The Costs of Evolution

It seems like a circular paradox, but a robust ROI platform needs to perform with a certain level of ROI of its own. To say this another way: An ROI platform ought to boost ROI via the insights it provides, otherwise, what’s the point? Obviously, there are costs to implementing ROI software. And this is where cloud-based platforms really outperform on-site solutions.

“If you decide to house your technology assets on premise, you will need to purchase all the hardware and software yourself,” says Kenandy, an enterprise resource planning or ERP software built on/for Salesforce. “Cloud ROI, by contrast, is an operational investment that requires no on premise hardware and your capabilities can be better matched to address the company’s needs.”

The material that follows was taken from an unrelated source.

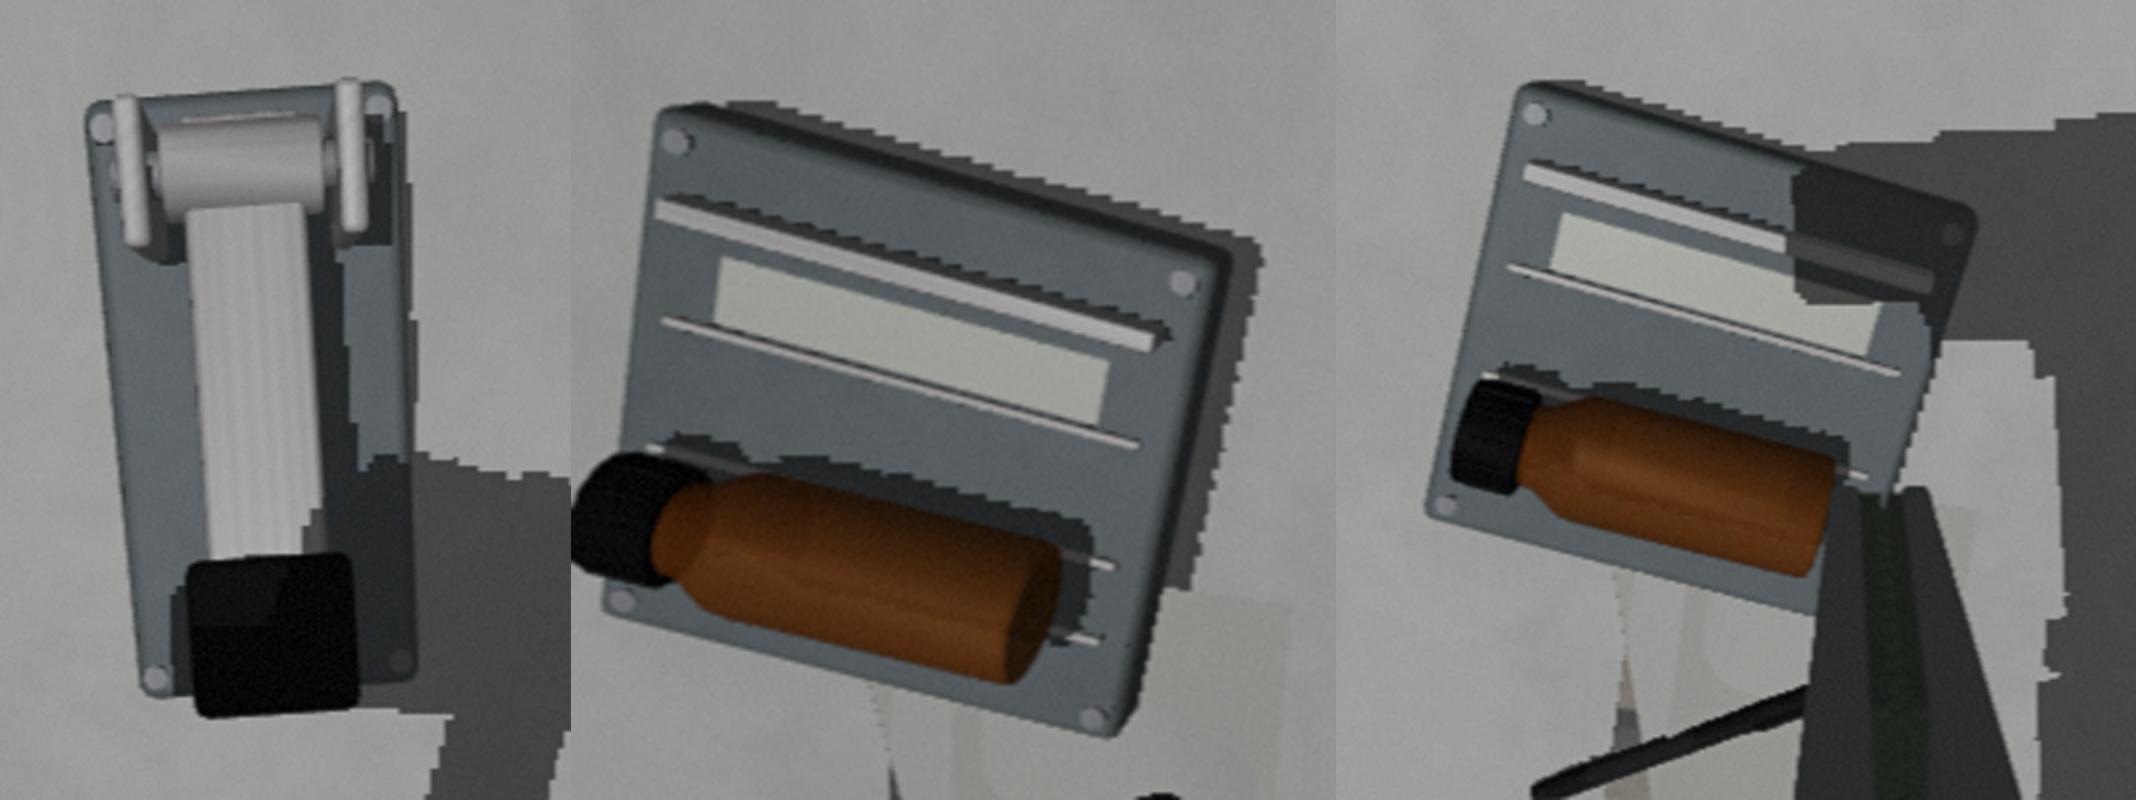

According to the aforementioned DC Velocity survey, 53 percent of respondents who chose to use cloud-based versions of their applications said that they realized ROI at a faster rate. This isn’t surprising when you realize that on-premises assets are a major capital expense that requires IT staff to set things up and a tremendous amount of energy to manage. All of these expenses and upkeep are absorbed by the service provider when companies choose cloud-based ROI software.

The Human Factor

Of course, ROI software (cloud-based or otherwise) doesn’t mean much if it is used improperly. To get things off on the right foot, you need to establish expectations specific to your goals and organization.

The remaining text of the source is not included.